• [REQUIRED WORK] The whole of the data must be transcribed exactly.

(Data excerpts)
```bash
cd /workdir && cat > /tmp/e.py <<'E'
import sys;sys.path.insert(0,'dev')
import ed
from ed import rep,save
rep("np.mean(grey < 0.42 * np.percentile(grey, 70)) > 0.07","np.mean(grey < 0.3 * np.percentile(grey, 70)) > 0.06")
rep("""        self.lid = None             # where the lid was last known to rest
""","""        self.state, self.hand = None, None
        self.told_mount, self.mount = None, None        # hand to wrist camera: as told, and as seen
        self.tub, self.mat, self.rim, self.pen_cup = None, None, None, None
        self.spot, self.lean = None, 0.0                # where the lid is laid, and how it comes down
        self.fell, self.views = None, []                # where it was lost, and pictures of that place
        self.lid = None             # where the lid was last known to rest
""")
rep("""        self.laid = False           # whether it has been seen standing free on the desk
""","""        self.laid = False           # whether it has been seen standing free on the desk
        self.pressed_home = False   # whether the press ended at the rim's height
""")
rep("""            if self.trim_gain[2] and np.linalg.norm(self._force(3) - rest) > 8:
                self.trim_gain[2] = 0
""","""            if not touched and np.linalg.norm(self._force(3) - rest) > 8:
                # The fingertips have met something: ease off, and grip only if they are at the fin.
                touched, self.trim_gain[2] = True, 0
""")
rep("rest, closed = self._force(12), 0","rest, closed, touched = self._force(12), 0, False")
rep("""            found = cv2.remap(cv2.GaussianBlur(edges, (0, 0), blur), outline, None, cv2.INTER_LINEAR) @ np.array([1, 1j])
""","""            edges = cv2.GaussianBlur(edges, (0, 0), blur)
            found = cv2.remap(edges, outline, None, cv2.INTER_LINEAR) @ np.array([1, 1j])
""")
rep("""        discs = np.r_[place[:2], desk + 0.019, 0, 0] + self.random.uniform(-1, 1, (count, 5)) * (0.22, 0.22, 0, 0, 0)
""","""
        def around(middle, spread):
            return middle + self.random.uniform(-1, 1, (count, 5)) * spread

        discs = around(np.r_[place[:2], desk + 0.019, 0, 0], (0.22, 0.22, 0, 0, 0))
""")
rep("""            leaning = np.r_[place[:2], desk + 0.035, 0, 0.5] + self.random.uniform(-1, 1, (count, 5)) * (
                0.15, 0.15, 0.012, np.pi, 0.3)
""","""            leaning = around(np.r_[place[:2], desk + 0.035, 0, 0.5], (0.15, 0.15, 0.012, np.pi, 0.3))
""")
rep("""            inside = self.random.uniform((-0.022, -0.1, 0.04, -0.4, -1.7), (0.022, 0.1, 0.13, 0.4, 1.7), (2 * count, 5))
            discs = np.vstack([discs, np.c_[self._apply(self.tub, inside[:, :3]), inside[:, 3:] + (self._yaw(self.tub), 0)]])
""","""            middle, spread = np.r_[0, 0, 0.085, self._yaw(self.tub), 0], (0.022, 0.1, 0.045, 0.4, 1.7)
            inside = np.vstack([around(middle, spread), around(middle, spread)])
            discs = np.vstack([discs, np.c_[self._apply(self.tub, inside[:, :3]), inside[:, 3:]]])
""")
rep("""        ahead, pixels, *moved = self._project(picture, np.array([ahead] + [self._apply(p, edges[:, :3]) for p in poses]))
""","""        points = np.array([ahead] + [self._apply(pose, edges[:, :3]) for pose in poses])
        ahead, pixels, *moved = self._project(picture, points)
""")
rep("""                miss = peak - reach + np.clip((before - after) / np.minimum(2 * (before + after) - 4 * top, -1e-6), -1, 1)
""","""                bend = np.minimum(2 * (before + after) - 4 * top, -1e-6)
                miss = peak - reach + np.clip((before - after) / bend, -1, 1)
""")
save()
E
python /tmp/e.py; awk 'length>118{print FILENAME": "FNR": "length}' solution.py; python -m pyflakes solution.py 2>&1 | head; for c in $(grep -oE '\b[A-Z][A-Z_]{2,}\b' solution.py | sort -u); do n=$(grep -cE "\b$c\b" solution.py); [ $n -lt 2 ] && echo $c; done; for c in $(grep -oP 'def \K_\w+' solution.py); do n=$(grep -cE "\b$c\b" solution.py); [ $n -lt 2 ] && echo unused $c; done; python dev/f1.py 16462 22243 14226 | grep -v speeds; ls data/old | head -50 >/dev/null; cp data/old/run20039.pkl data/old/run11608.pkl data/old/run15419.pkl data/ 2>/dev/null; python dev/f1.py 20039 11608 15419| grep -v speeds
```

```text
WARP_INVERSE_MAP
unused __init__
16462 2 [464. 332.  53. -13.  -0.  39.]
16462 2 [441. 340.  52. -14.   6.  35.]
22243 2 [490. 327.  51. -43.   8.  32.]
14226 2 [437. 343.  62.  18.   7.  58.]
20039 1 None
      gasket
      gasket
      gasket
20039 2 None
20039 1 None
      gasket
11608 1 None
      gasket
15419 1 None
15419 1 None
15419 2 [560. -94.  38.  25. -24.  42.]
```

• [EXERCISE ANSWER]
```bash
cd /workdir && cat > /tmp/e.py <<'E'
import sys;sys.path.insert(0,'dev')
import ed
from ed import rep,save
rep("np.mean(grey < 0.42 * np.percentile(grey, 70)) > 0.07","np.mean(grey < 0.3 * np.percentile(grey, 70)) > 0.06")
rep("""        self.lid = None             # where the lid was last known to rest
""","""        self.state, self.hand = None, None
        self.told_mount, self.mount = None, None        # hand to wrist camera: as told, and as seen
        self.tub, self.mat, self.rim, self.pen_cup = None, None, None, None
        self.spot, self.lean = None, 0.0                # where the lid is laid, and how it comes down
        self.fell, self.views = None, []                # where it was lost, and pictures of that place
        self.lid = None             # where the lid was last known to rest
""")
rep("""        self.laid = False           # whether it has been seen standing free on the desk
""","""        self.laid = False           # whether it has been seen standing free on the desk
        self.pressed_home = False   # whether the press ended at the rim's height
""")
rep("""            if self.trim_gain[2] and np.linalg.norm(self._force(3) - rest) > 8:
                self.trim_gain[2] = 0
""","""            if not touched and np.linalg.norm(self._force(3) - rest) > 8:
                # The fingertips have met something: ease off, and grip only if they are at the fin.
                touched, self.trim_gain[2] = True, 0
""")
rep("rest, closed = self._force(12), 0","rest, closed, touched = self._force(12), 0, False")
rep("""            found = cv2.remap(cv2.GaussianBlur(edges, (0, 0), blur), outline, None, cv2.INTER_LINEAR) @ np.array([1, 1j])
""","""            edges = cv2.GaussianBlur(edges, (0, 0), blur)
            found = cv2.remap(edges, outline, None, cv2.INTER_LINEAR) @ np.array([1, 1j])
""")
rep("""        discs = np.r_[place[:2], desk + 0.019, 0, 0] + self.random.uniform(-1, 1, (count, 5)) * (0.22, 0.22, 0, 0, 0)
""","""
        def around(middle, spread):
            return middle + self.random.uniform(-1, 1, (count, 5)) * spread

        discs = around(np.r_[place[:2], desk + 0.019, 0, 0], (0.22, 0.22, 0, 0, 0))
""")
rep("""            leaning = np.r_[place[:2], desk + 0.035, 0, 0.5] + self.random.uniform(-1, 1, (count, 5)) * (
                0.15, 0.15, 0.012, np.pi, 0.3)
""","""            leaning = around(np.r_[place[:2], desk + 0.035, 0, 0.5], (0.15, 0.15, 0.012, np.pi, 0.3))
""")
rep("""            inside = self.random.uniform((-0.022, -0.1, 0.04, -0.4, -1.7), (0.022, 0.1, 0.13, 0.4, 1.7), (2 * count, 5))
            discs = np.vstack([discs, np.c_[self._apply(self.tub, inside[:, :3]), inside[:, 3:] + (self._yaw(self.tub), 0)]])
""","""            middle, spread = np.r_[0, 0, 0.085, self._yaw(self.tub), 0], (0.022, 0.1, 0.045, 0.4, 1.7)
            inside = np.vstack([around(middle, spread), around(middle, spread)])
            discs = np.vstack([discs, np.c_[self._apply(self.tub, inside[:, :3]), inside[:, 3:]]])
""")
rep("""        ahead, pixels, *moved = self._project(picture, np.array([ahead] + [self._apply(p, edges[:, :3]) for p in poses]))
""","""        points = np.array([ahead] + [self._apply(pose, edges[:, :3]) for pose in poses])
        ahead, pixels, *moved = self._project(picture, points)
""")
rep("""                miss = peak - reach + np.clip((before - after) / np.minimum(2 * (before + after) - 4 * top, -1e-6), -1, 1)
""","""                bend = np.minimum(2 * (before + after) - 4 * top, -1e-6)
                miss = peak - reach + np.clip((before - after) / bend, -1, 1)
""")
save()
E
python /tmp/e.py; awk 'length>118{print FILENAME": "FNR": "length}' solution.py; python -m pyflakes solution.py 2>&1 | head; for c in $(grep -oE '\b[A-Z][A-Z_]{2,}\b' solution.py | sort -u); do n=$(grep -cE "\b$c\b" solution.py); [ $n -lt 2 ] && echo $c; done; for c in $(grep -oP 'def \K_\w+' solution.py); do n=$(grep -cE "\b$c\b" solution.py); [ $n -lt 2 ] && echo unused $c; done; python dev/f1.py 16462 22243 14226 | grep -v speeds; ls data/old | head -50 >/dev/null; cp data/old/run20039.pkl data/old/run11608.pkl data/old/run15419.pkl data/ 2>/dev/null; python dev/f1.py 20039 11608 15419| grep -v speeds
```

```text
WARP_INVERSE_MAP
unused __init__
16462 2 [464. 332.  53. -13.  -0.  39.]
16462 2 [441. 340.  52. -14.   6.  35.]
22243 2 [490. 327.  51. -43.   8.  32.]
14226 2 [437. 343.  62.  18.   7.  58.]
20039 1 None
      gasket
      gasket
      gasket
20039 2 None
20039 1 None
      gasket
11608 1 None
      gasket
15419 1 None
15419 1 None
15419 2 [560. -94.  38.  25. -24.  42.]
```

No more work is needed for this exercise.